CONTRIBUTION, CONVEYANCE
AND ASSUMPTION AGREEMENT
This CONTRIBUTION,
CONVEYANCE AND ASSUMPTION AGREEMENT, dated as of ___, 2006, is
entered into by and among REGENCY ENERGY PARTNERS LP , a
Delaware limited partnership (“ MLP ”),
REGENCY GAS SERVICES LP , a Delaware limited partnership
(“ OLP ”), REGENCY GP LLC , a
Delaware limited liability company (“ GP LLC
”), REGENCY GP LP , a Delaware limited partnership
(the “ General Partner ”), and REGENCY
ACQUISITION, L.P. , a Delaware limited partnership (“
Acquisition ”).

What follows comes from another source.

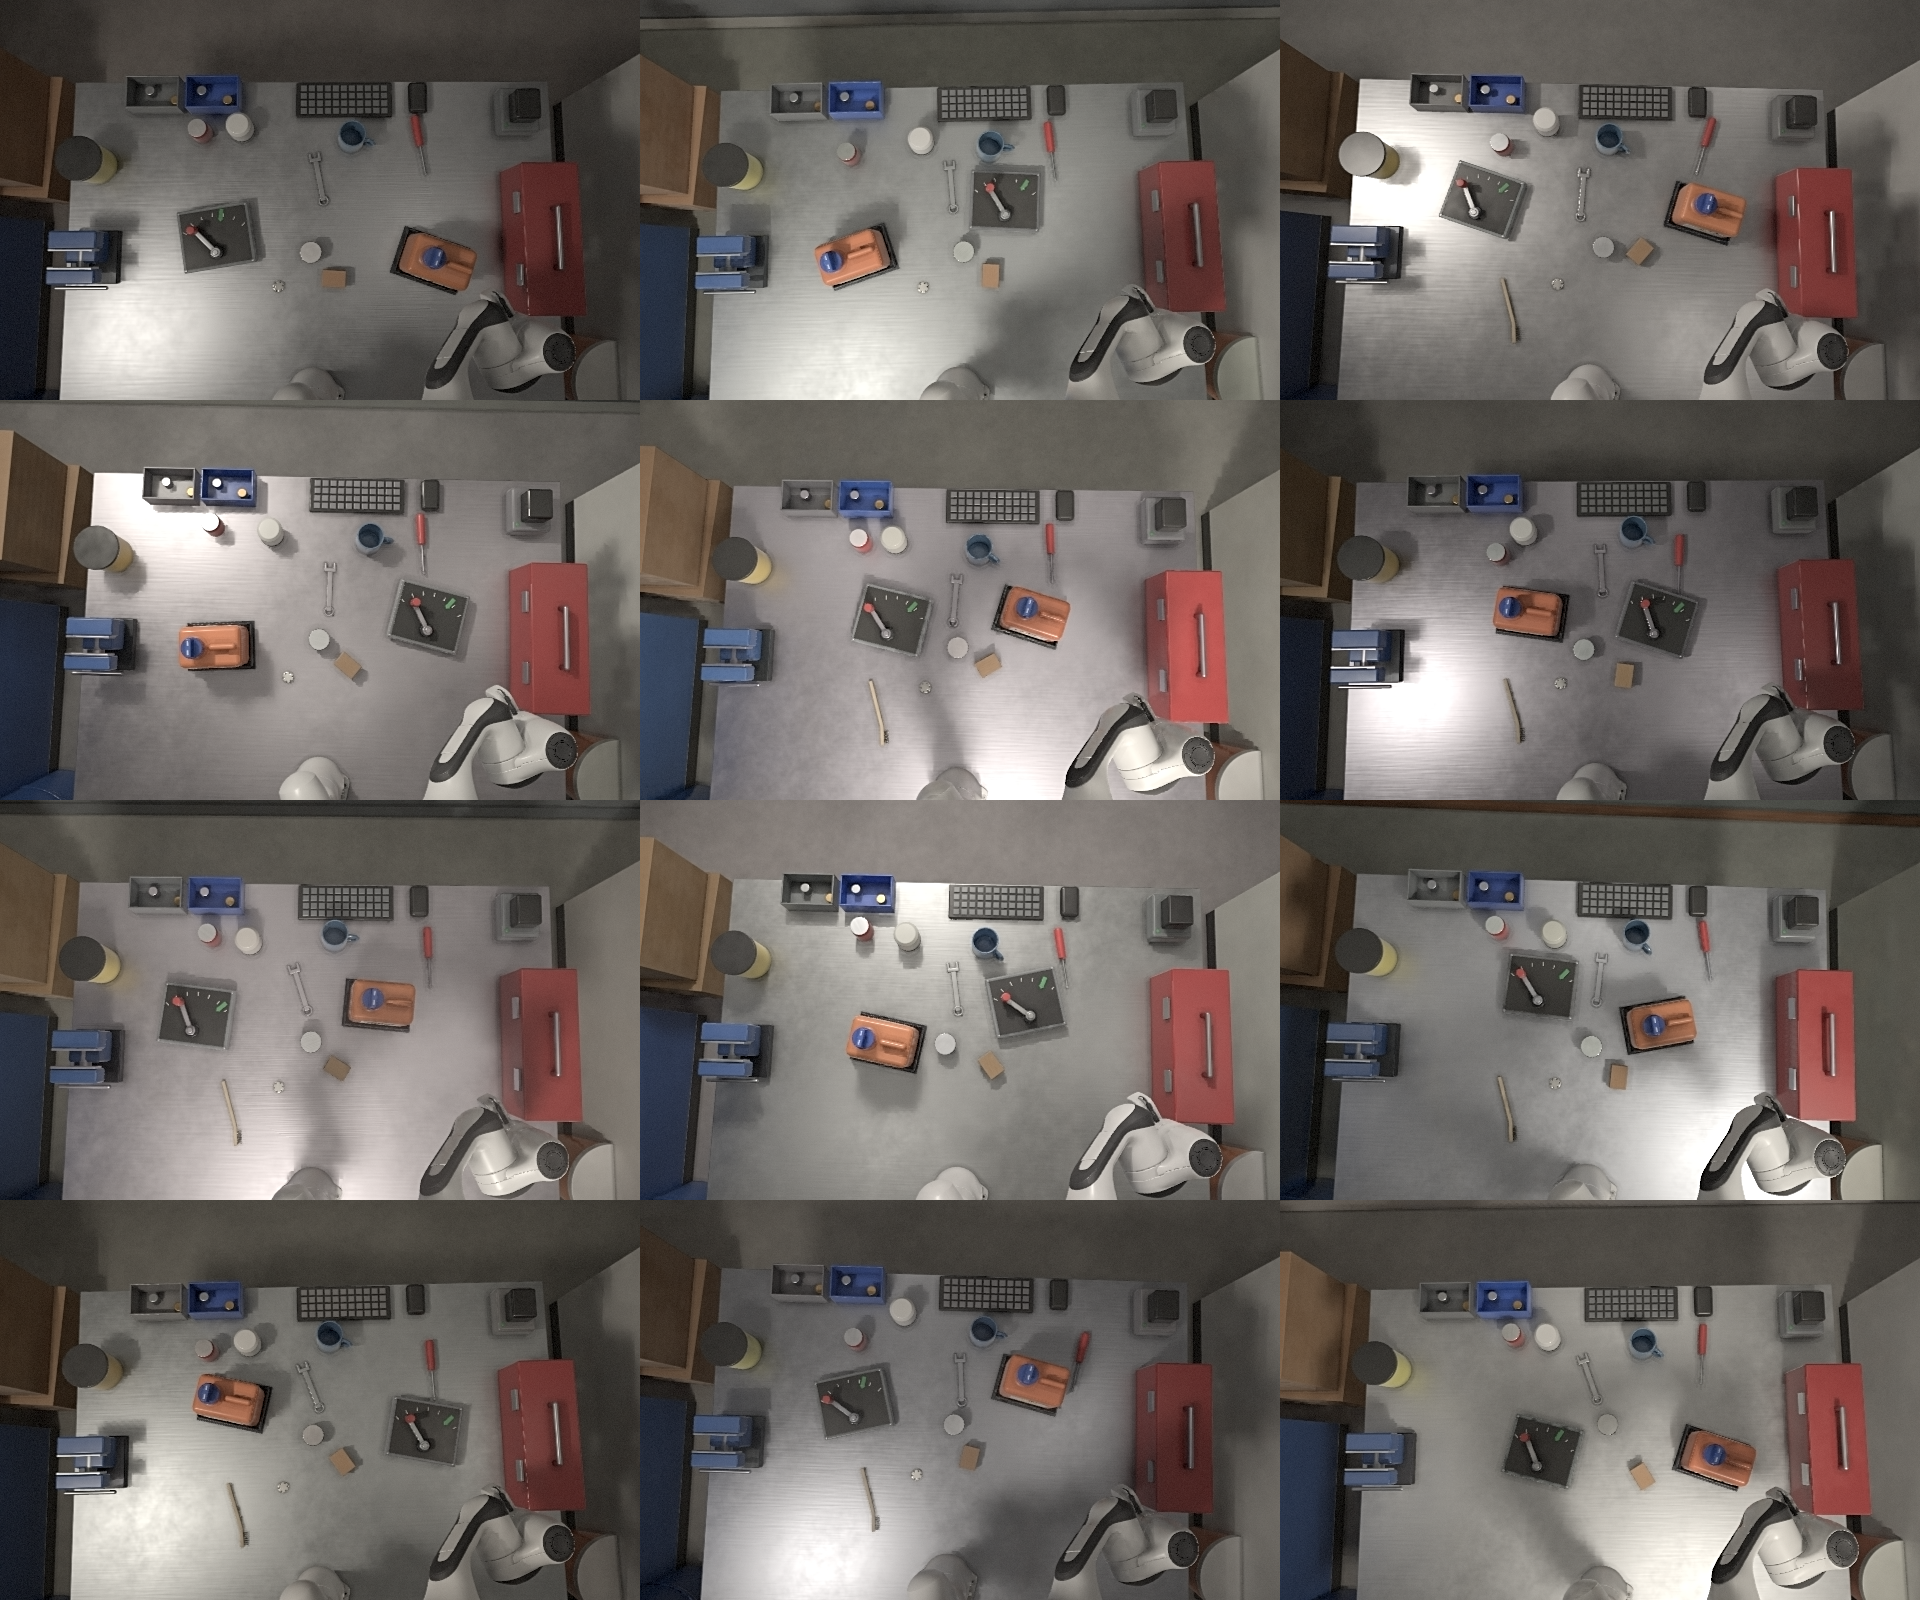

The parties to this agreement
are collectively referred to herein as the “
Parties .” Capitalized terms used herein shall
have the meanings assigned to such terms in
Section 1.1.
WHEREAS,
Acquisition and the General Partner have formed MLP, pursuant to
the Delaware Revised Uniform Limited Partnership Act (the “
Delaware LP Act ”), for the purpose of engaging
in any business activity that is approved by the General Partner
and that lawfully may be conducted by a limited partnership
organized pursuant to the Delaware LP Act.
WHEREAS, in order
to accomplish the objectives and purposes in the preceding recital,
the following actions have been taken prior to the
Closing:
1.
Regency Acquisition LLC, a Delaware limited liability company and
the predecessor to Acquisition (“ Acquisition
LLC ”) formed GP LLC, under the terms of the Delaware
Limited Liability Company Act (the “ Delaware LLC
Act ”), and contributed $1,000 in exchange for all of
the member interests in GP LLC.
2.
GP LLC and Acquisition LLC formed the General Partner, under the
terms of the Delaware LP Act, to which GP LLC contributed $0.01 and
Acquisition LLC contributed $999.99 in exchange for a 0.001%
general partner interest and 99.999% limited partner interest,
respectively.
3.
The General Partner and Acquisition LLC formed MLP, under the terms
of the Delaware LP Act, to which the General Partner contributed
$20 and Acquisition LLC contributed $980 in exchange for a 2%
general partner interest and a 98% limited partner interest,
respectively.
4.
Acquisition LLC formed Regency OLP GP LLC, a Delaware limited
liability company (“ OLP GP ”), under the
terms of the Delaware LLC Act, and contributed $1,000 in exchange
for all of the member interests in OLP GP.
5.
HMTF Regency, L.P., a Delaware limited partnership (“
HMTF ”), formed Regency Holdings, LLC, a
Delaware limited liability company (“ Holdings
”), under the terms of the Delaware LLC Act, to which HMTF
contributed $1,000 in exchange for all of the member interest in
Holdings.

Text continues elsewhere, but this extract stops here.